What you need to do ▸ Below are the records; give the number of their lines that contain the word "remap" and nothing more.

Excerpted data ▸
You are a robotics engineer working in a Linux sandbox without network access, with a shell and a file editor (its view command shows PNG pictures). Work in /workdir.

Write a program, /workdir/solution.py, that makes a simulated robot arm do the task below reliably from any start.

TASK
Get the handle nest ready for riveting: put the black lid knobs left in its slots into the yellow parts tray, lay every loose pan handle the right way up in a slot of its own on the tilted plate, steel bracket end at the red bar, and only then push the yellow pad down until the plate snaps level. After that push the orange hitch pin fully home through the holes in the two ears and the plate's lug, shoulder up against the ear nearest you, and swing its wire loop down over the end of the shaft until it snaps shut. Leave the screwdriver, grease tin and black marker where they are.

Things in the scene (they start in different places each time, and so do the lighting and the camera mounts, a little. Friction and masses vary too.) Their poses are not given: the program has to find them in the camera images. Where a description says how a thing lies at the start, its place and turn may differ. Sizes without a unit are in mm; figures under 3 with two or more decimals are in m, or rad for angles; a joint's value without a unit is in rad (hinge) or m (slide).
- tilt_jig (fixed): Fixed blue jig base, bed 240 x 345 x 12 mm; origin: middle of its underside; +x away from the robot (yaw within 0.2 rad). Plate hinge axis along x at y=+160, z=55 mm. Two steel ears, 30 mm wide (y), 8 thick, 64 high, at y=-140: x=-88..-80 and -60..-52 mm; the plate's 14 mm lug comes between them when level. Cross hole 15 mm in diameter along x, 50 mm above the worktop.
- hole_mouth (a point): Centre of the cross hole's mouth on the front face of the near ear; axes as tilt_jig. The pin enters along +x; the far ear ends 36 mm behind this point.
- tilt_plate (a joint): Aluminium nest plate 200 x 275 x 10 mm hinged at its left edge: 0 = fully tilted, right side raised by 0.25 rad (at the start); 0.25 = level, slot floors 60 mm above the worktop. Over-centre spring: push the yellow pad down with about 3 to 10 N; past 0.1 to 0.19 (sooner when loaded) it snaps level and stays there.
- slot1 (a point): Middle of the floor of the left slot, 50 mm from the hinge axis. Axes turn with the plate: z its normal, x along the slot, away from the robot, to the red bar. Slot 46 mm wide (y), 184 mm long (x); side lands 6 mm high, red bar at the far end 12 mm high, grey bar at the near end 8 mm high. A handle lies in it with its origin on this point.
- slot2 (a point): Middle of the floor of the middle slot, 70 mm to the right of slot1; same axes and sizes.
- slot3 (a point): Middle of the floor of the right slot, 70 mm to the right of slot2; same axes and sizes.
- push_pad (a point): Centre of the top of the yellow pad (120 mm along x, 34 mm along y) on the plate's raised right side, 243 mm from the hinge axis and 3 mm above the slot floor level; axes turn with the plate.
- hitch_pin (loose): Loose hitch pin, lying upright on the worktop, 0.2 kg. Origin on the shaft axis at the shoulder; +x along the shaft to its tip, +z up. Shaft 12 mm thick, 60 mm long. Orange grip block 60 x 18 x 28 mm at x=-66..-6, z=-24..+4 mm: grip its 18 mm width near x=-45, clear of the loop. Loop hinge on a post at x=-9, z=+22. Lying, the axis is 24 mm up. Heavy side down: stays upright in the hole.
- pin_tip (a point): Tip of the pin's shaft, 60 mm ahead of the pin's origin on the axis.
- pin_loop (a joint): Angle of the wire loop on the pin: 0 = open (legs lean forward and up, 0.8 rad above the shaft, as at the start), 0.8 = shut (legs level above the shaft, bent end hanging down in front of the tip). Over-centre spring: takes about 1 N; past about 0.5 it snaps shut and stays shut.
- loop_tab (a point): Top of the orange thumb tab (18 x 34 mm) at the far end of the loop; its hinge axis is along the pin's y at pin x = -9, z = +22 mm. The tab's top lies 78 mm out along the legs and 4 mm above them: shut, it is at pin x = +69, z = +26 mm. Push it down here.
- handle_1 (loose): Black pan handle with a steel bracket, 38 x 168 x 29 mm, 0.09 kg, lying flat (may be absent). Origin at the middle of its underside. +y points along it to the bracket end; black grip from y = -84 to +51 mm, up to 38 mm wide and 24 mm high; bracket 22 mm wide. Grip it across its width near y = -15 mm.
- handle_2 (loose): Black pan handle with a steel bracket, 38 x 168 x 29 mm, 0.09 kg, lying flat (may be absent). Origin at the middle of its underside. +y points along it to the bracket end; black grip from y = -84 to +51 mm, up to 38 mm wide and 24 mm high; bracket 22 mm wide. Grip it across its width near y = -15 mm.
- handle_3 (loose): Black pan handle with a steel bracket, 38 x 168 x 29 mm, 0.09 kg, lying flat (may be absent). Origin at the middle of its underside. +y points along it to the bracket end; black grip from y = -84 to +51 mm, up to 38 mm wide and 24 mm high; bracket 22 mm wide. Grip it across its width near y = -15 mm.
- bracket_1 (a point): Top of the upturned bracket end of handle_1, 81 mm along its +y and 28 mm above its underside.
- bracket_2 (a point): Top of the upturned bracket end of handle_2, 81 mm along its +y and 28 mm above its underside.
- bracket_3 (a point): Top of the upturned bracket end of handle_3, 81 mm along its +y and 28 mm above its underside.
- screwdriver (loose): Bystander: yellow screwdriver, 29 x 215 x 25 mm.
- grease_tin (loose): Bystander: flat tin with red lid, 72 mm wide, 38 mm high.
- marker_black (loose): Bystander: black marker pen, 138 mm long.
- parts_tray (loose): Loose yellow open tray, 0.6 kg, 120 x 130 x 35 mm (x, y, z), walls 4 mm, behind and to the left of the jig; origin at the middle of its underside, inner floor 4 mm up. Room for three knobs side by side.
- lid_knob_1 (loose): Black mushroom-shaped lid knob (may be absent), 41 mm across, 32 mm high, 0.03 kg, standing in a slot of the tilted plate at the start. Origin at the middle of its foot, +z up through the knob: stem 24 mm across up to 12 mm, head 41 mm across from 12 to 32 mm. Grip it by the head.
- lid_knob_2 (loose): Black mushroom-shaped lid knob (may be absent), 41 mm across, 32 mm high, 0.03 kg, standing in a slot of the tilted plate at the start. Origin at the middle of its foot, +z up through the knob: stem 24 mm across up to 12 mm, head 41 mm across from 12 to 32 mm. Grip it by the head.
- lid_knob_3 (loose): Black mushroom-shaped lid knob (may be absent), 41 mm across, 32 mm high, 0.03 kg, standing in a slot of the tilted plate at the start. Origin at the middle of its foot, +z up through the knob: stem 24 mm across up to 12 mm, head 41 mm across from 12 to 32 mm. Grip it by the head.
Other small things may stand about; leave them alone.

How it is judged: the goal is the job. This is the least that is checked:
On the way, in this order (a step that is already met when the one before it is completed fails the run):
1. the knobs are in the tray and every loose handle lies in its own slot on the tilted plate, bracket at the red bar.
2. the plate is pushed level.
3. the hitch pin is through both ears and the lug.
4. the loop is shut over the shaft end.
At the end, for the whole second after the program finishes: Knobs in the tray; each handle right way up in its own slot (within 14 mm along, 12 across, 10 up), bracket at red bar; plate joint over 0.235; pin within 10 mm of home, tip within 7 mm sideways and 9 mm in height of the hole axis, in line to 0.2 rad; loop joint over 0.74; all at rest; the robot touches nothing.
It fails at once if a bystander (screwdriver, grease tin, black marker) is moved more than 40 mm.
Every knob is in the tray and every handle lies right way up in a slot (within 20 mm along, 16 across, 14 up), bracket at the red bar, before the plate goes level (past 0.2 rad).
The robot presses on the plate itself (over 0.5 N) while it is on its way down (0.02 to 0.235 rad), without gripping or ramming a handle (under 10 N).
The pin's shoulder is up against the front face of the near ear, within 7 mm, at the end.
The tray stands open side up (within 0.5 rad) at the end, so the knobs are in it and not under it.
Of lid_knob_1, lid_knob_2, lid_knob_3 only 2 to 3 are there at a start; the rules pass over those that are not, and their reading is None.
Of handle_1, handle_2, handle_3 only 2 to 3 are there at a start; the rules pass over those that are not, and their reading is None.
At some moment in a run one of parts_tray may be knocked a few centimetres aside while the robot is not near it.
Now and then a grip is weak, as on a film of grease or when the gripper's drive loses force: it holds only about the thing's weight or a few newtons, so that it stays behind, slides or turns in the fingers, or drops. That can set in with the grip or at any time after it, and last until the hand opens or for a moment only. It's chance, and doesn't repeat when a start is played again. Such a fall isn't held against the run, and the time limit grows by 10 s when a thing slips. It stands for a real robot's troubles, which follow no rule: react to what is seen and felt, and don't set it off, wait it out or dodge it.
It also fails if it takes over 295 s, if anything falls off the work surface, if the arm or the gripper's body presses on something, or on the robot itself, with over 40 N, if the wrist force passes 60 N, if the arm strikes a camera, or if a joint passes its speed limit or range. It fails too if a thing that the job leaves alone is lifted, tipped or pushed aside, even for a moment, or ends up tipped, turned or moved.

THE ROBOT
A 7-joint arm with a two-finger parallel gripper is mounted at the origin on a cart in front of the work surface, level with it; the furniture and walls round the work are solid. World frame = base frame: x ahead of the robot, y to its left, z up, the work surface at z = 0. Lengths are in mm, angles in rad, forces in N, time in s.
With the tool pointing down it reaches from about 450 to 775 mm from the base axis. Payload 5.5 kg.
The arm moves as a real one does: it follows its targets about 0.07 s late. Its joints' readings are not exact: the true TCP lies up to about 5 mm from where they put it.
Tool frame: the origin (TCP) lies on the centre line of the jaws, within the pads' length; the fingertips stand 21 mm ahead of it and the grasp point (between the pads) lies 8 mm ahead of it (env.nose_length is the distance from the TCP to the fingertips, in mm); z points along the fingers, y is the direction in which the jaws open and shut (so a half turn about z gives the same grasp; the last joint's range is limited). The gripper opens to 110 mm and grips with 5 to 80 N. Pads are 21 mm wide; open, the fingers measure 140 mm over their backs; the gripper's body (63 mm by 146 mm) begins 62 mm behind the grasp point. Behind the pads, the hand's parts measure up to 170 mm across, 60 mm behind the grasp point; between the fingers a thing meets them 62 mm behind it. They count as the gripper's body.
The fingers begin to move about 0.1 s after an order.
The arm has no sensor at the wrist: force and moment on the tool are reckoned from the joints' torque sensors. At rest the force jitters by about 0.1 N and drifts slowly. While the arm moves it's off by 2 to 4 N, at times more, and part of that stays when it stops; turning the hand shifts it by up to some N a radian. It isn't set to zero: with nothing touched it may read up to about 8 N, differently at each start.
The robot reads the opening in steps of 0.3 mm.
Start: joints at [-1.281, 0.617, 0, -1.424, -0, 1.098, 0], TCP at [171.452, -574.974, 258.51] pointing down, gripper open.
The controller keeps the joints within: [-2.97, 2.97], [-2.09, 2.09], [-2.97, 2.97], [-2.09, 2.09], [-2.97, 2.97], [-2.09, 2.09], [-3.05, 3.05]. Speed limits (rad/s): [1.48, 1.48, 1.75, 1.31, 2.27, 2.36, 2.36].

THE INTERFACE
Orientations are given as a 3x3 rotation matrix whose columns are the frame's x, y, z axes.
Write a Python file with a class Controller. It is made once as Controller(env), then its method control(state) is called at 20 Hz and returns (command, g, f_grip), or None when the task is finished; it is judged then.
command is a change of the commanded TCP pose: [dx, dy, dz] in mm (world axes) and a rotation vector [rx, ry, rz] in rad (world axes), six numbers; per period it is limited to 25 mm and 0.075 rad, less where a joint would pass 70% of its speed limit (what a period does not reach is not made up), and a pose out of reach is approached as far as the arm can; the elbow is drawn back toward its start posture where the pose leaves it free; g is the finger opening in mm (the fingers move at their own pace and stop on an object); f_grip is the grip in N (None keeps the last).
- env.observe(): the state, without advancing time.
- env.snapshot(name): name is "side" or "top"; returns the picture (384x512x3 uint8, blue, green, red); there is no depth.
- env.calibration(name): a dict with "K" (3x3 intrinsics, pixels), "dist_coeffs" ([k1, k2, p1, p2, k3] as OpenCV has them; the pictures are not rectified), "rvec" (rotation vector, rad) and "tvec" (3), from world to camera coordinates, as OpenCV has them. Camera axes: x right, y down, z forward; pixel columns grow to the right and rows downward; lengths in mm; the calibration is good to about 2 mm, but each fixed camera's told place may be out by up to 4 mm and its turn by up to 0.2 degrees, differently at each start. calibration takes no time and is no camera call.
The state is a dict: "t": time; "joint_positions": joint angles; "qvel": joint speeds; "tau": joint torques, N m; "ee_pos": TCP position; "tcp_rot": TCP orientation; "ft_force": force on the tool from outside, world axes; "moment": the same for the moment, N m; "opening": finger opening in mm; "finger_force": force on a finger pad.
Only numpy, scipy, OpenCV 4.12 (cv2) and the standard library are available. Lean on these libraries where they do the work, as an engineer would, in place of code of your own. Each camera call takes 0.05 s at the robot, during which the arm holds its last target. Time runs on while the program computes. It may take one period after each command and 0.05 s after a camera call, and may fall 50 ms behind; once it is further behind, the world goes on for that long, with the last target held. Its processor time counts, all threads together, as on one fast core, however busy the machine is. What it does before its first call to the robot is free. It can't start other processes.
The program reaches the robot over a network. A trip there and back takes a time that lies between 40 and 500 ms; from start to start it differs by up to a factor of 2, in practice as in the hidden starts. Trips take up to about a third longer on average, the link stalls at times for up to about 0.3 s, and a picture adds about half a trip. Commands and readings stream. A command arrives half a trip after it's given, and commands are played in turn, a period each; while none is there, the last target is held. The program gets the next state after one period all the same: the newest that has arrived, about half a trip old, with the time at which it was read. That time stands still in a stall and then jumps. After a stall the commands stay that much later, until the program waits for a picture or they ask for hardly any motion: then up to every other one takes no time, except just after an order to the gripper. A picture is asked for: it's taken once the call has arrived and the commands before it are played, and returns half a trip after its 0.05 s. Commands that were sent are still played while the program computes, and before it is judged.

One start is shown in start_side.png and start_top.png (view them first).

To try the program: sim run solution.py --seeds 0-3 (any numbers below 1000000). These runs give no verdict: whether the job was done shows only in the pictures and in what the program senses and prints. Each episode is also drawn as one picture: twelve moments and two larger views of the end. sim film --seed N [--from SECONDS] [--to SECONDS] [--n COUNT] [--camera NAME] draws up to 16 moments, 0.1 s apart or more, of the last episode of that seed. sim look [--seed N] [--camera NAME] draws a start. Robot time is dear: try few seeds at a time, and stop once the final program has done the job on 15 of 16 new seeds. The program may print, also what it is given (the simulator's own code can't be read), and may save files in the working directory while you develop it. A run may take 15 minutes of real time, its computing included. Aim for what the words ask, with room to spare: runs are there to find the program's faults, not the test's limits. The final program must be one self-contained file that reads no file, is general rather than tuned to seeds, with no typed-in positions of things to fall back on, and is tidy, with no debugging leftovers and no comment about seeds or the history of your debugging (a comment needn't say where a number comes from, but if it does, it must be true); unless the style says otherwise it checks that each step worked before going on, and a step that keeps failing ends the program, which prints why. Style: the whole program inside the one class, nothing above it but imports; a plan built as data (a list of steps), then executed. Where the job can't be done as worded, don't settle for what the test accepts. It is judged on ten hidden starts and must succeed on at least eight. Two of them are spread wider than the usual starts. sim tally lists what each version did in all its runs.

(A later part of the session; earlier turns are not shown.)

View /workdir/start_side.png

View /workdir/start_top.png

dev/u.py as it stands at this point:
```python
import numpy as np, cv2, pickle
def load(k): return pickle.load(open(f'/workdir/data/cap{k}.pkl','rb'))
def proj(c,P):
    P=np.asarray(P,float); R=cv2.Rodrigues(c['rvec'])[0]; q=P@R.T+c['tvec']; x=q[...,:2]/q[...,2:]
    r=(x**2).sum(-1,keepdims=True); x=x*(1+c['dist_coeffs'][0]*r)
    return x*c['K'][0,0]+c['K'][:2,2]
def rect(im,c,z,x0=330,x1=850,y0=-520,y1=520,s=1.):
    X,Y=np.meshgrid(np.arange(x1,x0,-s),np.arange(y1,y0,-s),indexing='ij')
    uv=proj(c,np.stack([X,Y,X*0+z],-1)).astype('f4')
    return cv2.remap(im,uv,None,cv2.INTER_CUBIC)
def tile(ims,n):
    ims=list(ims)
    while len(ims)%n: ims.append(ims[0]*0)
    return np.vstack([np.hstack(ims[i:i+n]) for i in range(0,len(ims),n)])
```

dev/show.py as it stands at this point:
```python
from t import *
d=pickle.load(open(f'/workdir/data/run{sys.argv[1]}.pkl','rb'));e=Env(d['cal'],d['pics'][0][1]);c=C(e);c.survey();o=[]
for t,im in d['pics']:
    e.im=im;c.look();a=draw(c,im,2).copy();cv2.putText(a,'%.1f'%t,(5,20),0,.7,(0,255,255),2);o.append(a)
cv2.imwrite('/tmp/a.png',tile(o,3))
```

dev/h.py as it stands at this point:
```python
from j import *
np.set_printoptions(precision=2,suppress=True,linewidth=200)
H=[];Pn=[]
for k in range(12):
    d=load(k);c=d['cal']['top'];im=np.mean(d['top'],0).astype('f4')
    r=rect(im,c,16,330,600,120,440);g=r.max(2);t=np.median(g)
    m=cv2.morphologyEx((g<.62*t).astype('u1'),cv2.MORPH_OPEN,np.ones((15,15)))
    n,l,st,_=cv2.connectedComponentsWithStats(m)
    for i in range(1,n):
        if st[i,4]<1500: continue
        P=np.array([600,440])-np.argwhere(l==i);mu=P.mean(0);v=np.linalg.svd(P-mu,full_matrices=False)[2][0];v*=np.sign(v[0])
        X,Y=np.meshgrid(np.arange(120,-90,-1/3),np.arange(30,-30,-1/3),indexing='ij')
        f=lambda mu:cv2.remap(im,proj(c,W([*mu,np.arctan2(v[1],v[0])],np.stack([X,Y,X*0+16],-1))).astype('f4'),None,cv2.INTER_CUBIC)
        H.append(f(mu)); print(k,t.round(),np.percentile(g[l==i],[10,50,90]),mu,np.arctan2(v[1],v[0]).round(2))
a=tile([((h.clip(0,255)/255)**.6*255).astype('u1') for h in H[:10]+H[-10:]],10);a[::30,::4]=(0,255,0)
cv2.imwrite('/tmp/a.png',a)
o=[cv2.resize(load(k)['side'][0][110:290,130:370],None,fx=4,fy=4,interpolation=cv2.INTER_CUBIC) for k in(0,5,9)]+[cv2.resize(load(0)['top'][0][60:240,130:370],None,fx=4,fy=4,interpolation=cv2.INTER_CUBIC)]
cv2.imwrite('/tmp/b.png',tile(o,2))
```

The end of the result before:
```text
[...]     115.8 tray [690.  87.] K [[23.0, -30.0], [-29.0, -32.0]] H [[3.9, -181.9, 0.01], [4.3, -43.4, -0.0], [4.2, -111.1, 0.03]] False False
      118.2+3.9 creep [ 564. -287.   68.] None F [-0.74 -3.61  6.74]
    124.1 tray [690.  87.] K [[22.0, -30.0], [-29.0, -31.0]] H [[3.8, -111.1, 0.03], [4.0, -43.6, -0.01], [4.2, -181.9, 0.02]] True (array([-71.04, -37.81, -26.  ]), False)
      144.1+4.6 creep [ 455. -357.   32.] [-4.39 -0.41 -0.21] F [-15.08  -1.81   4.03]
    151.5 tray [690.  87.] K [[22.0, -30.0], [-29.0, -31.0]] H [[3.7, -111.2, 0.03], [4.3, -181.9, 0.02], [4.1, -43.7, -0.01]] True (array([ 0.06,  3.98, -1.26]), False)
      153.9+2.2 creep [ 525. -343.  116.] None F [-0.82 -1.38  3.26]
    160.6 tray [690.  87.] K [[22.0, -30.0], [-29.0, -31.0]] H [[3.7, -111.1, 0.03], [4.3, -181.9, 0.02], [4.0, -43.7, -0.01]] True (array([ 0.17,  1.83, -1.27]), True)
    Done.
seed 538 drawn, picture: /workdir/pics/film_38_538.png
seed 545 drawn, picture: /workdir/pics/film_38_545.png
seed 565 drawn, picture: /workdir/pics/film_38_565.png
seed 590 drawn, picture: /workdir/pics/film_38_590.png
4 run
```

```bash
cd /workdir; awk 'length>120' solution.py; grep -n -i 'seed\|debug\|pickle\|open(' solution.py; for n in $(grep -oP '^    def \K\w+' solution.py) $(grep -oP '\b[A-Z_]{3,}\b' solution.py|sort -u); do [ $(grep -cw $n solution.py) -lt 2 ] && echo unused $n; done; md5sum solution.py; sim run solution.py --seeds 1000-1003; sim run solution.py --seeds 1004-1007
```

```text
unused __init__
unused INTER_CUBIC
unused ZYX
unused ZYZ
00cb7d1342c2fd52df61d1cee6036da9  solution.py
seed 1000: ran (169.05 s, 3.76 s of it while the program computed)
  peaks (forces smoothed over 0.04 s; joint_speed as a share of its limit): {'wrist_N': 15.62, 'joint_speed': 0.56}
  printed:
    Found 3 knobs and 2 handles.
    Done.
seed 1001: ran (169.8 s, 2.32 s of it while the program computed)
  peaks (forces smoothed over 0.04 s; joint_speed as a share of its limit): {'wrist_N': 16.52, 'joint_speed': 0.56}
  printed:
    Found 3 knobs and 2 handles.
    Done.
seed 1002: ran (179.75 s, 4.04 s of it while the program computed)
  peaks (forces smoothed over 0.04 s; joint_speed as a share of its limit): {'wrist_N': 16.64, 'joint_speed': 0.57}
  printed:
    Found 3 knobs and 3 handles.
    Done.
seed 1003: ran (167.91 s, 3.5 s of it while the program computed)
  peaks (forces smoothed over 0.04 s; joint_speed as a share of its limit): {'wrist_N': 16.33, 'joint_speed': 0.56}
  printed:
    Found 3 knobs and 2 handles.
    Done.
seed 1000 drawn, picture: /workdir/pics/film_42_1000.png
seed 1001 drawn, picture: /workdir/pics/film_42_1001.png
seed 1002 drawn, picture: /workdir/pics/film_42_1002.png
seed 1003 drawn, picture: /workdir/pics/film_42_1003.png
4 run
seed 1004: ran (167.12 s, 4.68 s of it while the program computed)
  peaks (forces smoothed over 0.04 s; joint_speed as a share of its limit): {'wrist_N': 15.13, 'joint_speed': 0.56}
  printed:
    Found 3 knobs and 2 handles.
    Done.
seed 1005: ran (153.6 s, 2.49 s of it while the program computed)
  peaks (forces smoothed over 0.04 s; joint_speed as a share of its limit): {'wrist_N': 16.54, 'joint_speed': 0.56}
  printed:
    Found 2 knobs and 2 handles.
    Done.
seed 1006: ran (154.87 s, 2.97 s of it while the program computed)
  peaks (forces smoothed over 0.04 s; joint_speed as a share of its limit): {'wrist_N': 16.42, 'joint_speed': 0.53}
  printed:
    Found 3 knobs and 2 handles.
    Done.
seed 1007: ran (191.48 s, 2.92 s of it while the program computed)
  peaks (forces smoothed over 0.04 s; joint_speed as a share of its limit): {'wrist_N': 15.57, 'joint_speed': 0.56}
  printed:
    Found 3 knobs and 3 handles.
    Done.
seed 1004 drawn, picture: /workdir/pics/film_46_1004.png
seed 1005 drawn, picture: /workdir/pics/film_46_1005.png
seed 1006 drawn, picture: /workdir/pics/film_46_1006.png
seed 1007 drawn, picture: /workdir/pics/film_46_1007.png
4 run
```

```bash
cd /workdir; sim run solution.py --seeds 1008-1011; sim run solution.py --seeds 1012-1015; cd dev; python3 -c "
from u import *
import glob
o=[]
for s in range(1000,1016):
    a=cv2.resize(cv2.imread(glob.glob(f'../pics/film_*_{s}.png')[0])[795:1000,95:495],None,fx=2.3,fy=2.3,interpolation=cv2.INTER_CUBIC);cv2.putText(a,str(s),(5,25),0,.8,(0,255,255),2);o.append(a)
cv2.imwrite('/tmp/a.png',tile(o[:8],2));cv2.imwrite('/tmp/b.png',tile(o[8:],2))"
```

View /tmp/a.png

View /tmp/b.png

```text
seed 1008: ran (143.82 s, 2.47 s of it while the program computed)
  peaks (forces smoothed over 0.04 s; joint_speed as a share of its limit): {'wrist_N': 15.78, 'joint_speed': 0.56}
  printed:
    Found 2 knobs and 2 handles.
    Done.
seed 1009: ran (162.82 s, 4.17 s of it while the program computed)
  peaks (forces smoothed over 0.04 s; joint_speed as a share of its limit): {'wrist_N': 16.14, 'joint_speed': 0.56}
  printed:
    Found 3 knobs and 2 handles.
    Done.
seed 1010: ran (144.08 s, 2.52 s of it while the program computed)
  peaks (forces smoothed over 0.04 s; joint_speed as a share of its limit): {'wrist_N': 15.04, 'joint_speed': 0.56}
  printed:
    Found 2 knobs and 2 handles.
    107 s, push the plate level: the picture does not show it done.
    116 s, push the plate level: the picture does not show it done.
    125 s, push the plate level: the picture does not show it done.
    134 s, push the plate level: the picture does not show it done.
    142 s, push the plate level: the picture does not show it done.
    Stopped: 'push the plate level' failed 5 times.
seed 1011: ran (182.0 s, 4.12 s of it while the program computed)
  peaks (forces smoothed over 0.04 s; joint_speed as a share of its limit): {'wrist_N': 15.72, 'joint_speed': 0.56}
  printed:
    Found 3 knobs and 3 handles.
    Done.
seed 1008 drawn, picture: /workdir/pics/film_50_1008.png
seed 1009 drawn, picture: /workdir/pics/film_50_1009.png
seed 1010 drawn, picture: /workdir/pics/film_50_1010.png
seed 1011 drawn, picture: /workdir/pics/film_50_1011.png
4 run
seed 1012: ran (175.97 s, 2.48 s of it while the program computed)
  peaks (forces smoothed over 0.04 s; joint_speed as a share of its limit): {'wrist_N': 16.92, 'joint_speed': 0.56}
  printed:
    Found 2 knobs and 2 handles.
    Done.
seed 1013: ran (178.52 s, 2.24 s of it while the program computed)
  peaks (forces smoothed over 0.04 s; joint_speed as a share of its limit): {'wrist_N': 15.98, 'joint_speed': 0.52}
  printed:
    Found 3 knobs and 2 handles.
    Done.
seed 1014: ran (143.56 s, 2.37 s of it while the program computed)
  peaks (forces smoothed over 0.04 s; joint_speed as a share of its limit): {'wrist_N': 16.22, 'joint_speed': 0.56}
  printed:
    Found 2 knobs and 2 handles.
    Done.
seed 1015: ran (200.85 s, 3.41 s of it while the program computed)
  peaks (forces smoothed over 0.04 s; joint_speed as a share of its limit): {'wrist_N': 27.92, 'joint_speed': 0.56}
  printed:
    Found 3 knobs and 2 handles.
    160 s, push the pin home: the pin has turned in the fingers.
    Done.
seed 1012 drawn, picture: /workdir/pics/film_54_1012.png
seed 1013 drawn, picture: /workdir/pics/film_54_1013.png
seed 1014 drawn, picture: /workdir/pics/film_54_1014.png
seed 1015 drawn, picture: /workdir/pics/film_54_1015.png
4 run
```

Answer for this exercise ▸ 2